Friday, March 5, 2010

Blog 2: Sexuality and Health

We cannot ask ourselves this question enough, but who is spreading HIV/AIDS? It cannot possibly be you or me. It must be someone else that I do not know or lives half way across the world. Unfortunately, this is not true and Americans cannot expect to have complete confidence in doctors to explain the spread of this epidemic because the public is equally just as important in the search for these answers.
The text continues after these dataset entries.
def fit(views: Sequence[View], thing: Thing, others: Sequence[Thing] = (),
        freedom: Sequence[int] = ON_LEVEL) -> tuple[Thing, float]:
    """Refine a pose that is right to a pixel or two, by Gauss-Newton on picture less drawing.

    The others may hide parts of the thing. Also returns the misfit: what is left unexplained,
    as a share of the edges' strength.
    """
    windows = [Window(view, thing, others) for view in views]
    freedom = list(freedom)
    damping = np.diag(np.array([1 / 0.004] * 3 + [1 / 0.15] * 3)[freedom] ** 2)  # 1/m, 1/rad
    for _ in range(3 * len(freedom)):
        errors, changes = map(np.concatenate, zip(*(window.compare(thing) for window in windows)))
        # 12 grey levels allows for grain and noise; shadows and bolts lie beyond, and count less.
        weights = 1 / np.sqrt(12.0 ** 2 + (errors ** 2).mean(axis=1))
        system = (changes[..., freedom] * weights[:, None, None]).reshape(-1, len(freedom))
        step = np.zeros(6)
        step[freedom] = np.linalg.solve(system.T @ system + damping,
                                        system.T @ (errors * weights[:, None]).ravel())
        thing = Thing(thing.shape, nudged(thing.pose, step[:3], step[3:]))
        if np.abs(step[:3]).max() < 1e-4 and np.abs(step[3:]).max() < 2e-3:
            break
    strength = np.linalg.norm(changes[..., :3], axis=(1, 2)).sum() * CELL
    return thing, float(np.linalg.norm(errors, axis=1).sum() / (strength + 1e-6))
Traveling and migrating to new places can play a surprising role in the spread of HIV/AIDS because if the people who are travelling come in contact with the infected, they contract the disease typically without knowing. For example, the reading about Oaxaca, Mexico discusses the migrant workers who traveled to the US boarders. In their free time they found themselves bored and able to hire prostitutes for entertainment. The specific men who told their stories admitted having sex with the same women during an evening of pleasure. There is a high chance the men contracted the disease through one another’s semen. This does not necessarily mean that these men had sex with each other, although sex between two men is another prevalent cause of spreading HIV/AIDS, but their semen was spread to one another through having sex with the same women.

Also, by the public admitting to how they contracted or spread the disease challenges the stereotypes and assumptions in the world of science of how HIV/AIDS is spread. Some of these confessions include sexual contact with a spouse or intimate partner in which, the disease was transmitted, or an over-all lack of using condoms properly and consistently. Every victim or carrier of this disease have different backgrounds and reasoning as to why or to whom they passed the disease onto, but these people are included in all types of categories ranging from prostitutes to workers to married couples, showing the diversity of who is involved and infected by the disease. This challenges generalization that only the poor and underdeveloped countries are suffering.
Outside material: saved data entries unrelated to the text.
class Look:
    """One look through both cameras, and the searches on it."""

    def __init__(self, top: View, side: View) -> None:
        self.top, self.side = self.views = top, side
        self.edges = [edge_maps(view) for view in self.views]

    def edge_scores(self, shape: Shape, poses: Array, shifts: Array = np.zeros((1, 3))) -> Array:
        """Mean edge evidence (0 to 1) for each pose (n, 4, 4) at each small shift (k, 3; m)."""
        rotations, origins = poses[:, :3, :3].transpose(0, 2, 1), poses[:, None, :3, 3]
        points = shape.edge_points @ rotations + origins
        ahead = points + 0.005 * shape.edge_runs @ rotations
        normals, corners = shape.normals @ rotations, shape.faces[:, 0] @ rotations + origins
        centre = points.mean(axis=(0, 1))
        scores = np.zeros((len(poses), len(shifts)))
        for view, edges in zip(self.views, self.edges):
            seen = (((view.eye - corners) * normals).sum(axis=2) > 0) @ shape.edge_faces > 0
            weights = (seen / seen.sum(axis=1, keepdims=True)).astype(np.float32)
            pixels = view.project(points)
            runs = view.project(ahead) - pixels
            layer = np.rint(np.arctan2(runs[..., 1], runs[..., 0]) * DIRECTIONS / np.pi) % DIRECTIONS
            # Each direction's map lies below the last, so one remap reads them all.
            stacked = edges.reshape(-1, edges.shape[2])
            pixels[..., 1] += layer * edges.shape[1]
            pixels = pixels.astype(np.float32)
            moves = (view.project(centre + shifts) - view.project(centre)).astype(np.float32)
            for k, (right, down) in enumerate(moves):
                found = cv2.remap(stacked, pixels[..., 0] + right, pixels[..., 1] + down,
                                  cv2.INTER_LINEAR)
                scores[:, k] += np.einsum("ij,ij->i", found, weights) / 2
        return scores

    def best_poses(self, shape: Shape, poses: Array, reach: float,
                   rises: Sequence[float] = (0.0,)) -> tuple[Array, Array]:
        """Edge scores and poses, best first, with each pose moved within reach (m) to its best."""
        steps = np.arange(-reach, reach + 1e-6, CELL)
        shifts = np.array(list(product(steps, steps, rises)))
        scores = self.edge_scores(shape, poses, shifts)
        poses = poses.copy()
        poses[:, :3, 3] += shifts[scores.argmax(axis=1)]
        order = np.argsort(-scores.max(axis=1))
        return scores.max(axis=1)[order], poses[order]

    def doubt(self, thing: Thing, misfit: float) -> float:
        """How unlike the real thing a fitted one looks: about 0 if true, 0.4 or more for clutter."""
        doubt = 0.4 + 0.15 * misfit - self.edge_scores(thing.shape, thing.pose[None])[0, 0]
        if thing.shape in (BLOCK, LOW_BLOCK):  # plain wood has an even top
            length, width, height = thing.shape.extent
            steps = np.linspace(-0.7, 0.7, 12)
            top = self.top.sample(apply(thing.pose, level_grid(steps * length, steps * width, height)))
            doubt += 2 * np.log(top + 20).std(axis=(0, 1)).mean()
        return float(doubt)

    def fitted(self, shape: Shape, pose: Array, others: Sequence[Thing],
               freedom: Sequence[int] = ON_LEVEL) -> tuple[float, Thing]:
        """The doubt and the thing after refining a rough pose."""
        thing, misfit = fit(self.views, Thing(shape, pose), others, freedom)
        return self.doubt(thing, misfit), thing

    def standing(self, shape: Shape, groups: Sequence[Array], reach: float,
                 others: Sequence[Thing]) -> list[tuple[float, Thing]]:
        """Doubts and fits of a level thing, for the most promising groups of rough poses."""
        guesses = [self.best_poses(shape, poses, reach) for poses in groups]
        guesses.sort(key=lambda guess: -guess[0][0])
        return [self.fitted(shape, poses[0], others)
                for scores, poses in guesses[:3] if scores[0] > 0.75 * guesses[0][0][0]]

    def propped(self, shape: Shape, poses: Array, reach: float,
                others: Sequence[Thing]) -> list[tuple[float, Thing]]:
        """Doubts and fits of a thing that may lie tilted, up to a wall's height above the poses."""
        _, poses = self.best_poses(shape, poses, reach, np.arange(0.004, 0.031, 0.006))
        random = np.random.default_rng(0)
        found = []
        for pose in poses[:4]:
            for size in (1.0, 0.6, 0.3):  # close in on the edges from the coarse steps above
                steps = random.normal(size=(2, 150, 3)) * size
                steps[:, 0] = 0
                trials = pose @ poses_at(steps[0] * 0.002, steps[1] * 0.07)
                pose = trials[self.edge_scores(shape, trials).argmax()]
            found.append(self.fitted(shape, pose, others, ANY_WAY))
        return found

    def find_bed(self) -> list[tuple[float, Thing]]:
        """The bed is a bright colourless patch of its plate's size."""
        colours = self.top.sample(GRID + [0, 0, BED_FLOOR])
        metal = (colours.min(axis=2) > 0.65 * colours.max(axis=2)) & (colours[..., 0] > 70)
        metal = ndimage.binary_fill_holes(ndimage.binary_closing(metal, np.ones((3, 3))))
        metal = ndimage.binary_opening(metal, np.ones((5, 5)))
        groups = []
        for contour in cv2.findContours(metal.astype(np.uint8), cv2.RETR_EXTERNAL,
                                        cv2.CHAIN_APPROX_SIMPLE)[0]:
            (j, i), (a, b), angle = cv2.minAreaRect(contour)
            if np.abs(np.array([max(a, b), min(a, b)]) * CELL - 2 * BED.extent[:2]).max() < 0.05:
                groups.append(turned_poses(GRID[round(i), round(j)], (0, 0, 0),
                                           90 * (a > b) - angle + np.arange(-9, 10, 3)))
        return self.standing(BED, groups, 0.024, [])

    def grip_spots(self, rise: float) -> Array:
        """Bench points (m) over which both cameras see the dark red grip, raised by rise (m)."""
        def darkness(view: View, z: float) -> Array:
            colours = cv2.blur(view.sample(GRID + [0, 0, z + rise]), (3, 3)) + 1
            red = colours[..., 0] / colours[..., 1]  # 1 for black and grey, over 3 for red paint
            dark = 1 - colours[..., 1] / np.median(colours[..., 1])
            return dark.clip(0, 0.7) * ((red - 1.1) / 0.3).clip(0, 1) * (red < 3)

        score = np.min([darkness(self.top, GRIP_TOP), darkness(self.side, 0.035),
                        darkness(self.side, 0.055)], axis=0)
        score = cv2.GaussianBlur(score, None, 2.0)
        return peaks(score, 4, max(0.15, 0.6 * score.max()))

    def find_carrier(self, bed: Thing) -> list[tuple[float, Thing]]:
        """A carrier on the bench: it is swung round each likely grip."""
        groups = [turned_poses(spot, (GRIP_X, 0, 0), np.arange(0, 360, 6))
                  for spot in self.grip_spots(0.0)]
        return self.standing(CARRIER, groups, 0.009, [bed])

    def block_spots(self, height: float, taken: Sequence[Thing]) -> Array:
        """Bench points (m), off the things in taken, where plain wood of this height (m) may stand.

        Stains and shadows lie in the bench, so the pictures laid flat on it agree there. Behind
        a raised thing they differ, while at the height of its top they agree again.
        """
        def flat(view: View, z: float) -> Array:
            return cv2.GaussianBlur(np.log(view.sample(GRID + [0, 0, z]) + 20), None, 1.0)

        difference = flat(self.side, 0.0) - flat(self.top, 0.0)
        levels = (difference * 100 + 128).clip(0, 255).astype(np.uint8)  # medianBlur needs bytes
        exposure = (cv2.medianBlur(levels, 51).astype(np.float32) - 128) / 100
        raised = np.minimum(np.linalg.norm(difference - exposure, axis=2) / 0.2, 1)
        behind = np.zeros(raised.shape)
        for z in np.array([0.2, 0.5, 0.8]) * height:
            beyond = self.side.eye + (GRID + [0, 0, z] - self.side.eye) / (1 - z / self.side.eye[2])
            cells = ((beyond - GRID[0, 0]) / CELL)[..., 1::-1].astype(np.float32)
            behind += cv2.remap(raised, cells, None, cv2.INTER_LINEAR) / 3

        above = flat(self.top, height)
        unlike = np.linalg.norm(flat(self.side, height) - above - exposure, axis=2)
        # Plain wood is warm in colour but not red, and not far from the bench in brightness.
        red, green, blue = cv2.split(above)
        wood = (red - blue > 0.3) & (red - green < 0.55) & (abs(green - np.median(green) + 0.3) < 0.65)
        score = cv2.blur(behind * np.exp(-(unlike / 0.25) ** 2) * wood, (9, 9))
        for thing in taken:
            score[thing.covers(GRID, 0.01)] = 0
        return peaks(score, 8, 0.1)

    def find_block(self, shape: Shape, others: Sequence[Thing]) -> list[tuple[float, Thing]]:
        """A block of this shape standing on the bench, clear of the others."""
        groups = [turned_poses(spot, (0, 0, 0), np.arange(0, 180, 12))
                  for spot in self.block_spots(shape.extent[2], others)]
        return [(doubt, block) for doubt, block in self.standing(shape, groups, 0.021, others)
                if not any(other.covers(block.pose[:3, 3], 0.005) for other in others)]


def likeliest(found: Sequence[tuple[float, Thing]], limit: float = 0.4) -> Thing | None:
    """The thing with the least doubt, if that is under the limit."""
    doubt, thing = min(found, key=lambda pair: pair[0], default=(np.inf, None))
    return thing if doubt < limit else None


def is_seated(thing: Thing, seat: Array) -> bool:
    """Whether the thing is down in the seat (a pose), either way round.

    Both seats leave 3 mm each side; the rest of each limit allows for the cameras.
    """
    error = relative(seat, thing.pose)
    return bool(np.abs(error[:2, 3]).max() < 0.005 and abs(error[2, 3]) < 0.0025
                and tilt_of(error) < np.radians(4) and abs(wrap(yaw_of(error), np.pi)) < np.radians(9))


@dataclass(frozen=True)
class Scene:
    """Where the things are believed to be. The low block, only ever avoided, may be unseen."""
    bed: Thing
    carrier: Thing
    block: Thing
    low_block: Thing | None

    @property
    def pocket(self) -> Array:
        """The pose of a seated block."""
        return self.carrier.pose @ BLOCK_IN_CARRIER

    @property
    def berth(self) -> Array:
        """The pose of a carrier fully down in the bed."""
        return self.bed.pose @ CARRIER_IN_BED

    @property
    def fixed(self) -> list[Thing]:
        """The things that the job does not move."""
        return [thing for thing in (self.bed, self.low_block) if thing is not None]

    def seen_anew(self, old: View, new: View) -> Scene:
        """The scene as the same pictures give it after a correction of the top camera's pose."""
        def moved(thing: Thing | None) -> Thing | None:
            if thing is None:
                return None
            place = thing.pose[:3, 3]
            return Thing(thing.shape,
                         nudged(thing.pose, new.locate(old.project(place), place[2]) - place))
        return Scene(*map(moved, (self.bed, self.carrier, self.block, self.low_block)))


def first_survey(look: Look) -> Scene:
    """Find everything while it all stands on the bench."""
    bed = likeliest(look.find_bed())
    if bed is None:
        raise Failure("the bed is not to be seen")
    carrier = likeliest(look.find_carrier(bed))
In South Africa, there is a heavy blame put on females for spreading HIV/AIDS within the country, but in fact these women are contracting the disease from someone else such as a husband, boyfriend, or male acquaintance. The men had it first and then gave it to the women, therefore the accusations are incorrect and needs to be reevaluated as to who is carrying the disease to the African women? Not only are gender inequalities within South Africa degrade females, but also globally is hindering the care for women who have contracted the disease. “In every country, women with AIDS tend to be more socially and economically disadvantaged than men-younger, poorer, less educated, and less employed than men with AIDS. In consequence, women do not have the same access to HIV testing” (Lorber and Moore 110).

According to the South African traditions and views discussed in the reading, women have the highest rate of becoming victimized by HIV/AIDS, but have the lowest rate of attention and medical care provided for them. Also, the sexual intercourse the females have with a particular male is not always voluntary. The women are frequently forced in a variety of social and economical ways, and also the overriding desire of bearing a child.

I find it extremely important for the world outside of science and medicine to take part and feel just as important as conquering the battle of HIV/AIDS, because the public is who it is effecting and the doctors who are only there for limited support due to access, funds, and resources. Although doctors are the ones who help treat and research the disease, they can only do so much for spreading the word on the streets. Therefore, I believe everyone should take advantage of their right as a human to demand to be informed, aware, and surmount this extreme and devastating epidemic of HIV and AIDS.

I have never met a person with HIV or AIDS, but know that they are somewhere near me. The readings helped me grasp the reality of how close this disease may be to you or me and are not something that solely exists in underdeveloped countries. I also believe that when fear becomes a reality or when someone you know personally becomes a victim of HIV/AIDS, the whole spectrum of having a shield against this disease is torn down. The rawness and bona fide reality of this disease is present and may affect anyone at anytime. So don’t think that the sorrowful television ads of African people suffering from HIV/AIDS are not also making a family or friend in America suffer at the same time.